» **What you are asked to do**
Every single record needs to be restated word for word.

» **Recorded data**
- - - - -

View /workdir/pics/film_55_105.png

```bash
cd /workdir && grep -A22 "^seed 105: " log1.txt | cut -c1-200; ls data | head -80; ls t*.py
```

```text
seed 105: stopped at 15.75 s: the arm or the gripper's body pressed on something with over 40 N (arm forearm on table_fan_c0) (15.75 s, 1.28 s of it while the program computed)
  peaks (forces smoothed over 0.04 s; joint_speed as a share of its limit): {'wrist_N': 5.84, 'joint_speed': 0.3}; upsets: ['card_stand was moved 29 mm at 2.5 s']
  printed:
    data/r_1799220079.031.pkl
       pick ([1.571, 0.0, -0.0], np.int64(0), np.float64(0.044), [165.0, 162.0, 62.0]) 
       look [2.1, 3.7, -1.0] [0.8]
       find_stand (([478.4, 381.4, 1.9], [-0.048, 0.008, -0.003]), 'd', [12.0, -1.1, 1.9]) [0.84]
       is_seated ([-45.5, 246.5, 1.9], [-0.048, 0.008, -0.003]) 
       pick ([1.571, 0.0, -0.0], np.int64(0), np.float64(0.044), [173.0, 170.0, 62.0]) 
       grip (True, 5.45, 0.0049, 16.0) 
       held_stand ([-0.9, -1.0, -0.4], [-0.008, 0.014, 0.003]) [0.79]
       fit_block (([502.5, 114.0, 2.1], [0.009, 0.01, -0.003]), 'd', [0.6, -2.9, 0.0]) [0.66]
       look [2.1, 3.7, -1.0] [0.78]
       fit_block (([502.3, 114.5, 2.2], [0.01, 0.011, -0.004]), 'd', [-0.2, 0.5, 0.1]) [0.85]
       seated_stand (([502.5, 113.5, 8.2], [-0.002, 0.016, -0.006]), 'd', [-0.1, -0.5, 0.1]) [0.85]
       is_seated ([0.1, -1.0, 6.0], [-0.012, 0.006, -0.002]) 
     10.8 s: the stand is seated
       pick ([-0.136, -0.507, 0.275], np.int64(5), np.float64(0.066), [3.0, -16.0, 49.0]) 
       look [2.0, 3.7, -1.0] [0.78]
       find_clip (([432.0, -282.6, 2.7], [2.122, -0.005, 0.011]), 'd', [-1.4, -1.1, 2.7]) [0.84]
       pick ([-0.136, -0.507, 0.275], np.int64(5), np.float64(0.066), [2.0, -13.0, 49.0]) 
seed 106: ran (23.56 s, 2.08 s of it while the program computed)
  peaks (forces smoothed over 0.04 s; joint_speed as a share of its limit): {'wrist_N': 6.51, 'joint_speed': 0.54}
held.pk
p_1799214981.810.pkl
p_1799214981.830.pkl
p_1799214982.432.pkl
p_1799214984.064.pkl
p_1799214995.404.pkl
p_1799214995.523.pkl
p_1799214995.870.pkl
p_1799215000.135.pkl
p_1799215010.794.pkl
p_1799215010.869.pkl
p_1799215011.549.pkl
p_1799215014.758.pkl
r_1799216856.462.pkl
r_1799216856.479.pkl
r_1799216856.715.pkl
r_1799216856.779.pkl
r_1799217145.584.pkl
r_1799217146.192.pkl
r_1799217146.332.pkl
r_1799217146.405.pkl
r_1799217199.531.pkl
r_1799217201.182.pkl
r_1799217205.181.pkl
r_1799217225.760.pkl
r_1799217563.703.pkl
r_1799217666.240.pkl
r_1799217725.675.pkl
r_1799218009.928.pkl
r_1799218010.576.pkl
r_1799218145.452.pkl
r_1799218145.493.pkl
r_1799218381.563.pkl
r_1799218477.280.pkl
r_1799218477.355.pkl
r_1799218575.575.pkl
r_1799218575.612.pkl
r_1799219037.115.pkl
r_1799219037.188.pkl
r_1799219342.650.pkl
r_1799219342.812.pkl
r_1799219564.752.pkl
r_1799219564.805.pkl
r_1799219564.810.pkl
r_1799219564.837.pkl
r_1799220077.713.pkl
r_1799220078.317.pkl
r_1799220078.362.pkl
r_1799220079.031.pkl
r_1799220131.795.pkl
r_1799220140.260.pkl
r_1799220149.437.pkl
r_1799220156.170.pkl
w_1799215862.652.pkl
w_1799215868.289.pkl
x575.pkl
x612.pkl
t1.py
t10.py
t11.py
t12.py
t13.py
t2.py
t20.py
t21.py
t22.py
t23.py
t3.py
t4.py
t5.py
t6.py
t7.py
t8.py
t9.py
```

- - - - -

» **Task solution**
View /workdir/pics/film_55_105.png

```bash
cd /workdir && grep -A22 "^seed 105: " log1.txt | cut -c1-200; ls data | head -80; ls t*.py
```

```text
seed 105: stopped at 15.75 s: the arm or the gripper's body pressed on something with over 40 N (arm forearm on table_fan_c0) (15.75 s, 1.28 s of it while the program computed)
  peaks (forces smoothed over 0.04 s; joint_speed as a share of its limit): {'wrist_N': 5.84, 'joint_speed': 0.3}; upsets: ['card_stand was moved 29 mm at 2.5 s']
  printed:
    data/r_1799220079.031.pkl
       pick ([1.571, 0.0, -0.0], np.int64(0), np.float64(0.044), [165.0, 162.0, 62.0]) 
       look [2.1, 3.7, -1.0] [0.8]
       find_stand (([478.4, 381.4, 1.9], [-0.048, 0.008, -0.003]), 'd', [12.0, -1.1, 1.9]) [0.84]
       is_seated ([-45.5, 246.5, 1.9], [-0.048, 0.008, -0.003]) 
       pick ([1.571, 0.0, -0.0], np.int64(0), np.float64(0.044), [173.0, 170.0, 62.0]) 
       grip (True, 5.45, 0.0049, 16.0) 
       held_stand ([-0.9, -1.0, -0.4], [-0.008, 0.014, 0.003]) [0.79]
       fit_block (([502.5, 114.0, 2.1], [0.009, 0.01, -0.003]), 'd', [0.6, -2.9, 0.0]) [0.66]
       look [2.1, 3.7, -1.0] [0.78]
       fit_block (([502.3, 114.5, 2.2], [0.01, 0.011, -0.004]), 'd', [-0.2, 0.5, 0.1]) [0.85]
       seated_stand (([502.5, 113.5, 8.2], [-0.002, 0.016, -0.006]), 'd', [-0.1, -0.5, 0.1]) [0.85]
       is_seated ([0.1, -1.0, 6.0], [-0.012, 0.006, -0.002]) 
     10.8 s: the stand is seated
       pick ([-0.136, -0.507, 0.275], np.int64(5), np.float64(0.066), [3.0, -16.0, 49.0]) 
       look [2.0, 3.7, -1.0] [0.78]
       find_clip (([432.0, -282.6, 2.7], [2.122, -0.005, 0.011]), 'd', [-1.4, -1.1, 2.7]) [0.84]
       pick ([-0.136, -0.507, 0.275], np.int64(5), np.float64(0.066), [2.0, -13.0, 49.0]) 
seed 106: ran (23.56 s, 2.08 s of it while the program computed)
  peaks (forces smoothed over 0.04 s; joint_speed as a share of its limit): {'wrist_N': 6.51, 'joint_speed': 0.54}
held.pk
p_1799214981.810.pkl
p_1799214981.830.pkl
p_1799214982.432.pkl
p_1799214984.064.pkl
p_1799214995.404.pkl
p_1799214995.523.pkl
p_1799214995.870.pkl
p_1799215000.135.pkl
p_1799215010.794.pkl
p_1799215010.869.pkl
p_1799215011.549.pkl
p_1799215014.758.pkl
r_1799216856.462.pkl
r_1799216856.479.pkl
r_1799216856.715.pkl
r_1799216856.779.pkl
r_1799217145.584.pkl
r_1799217146.192.pkl
r_1799217146.332.pkl
r_1799217146.405.pkl
r_1799217199.531.pkl
r_1799217201.182.pkl
r_1799217205.181.pkl
r_1799217225.760.pkl
r_1799217563.703.pkl
r_1799217666.240.pkl
r_1799217725.675.pkl
r_1799218009.928.pkl
r_1799218010.576.pkl
r_1799218145.452.pkl
r_1799218145.493.pkl
r_1799218381.563.pkl
r_1799218477.280.pkl
r_1799218477.355.pkl
r_1799218575.575.pkl
r_1799218575.612.pkl
r_1799219037.115.pkl
r_1799219037.188.pkl
r_1799219342.650.pkl
r_1799219342.812.pkl
r_1799219564.752.pkl
r_1799219564.805.pkl
r_1799219564.810.pkl
r_1799219564.837.pkl
r_1799220077.713.pkl
r_1799220078.317.pkl
r_1799220078.362.pkl
r_1799220079.031.pkl
r_1799220131.795.pkl
r_1799220140.260.pkl
r_1799220149.437.pkl
r_1799220156.170.pkl
w_1799215862.652.pkl
w_1799215868.289.pkl
x575.pkl
x612.pkl
t1.py
t10.py
t11.py
t12.py
t13.py
t2.py
t20.py
t21.py
t22.py
t23.py
t3.py
t4.py
t5.py
t6.py
t7.py
t8.py
t9.py
```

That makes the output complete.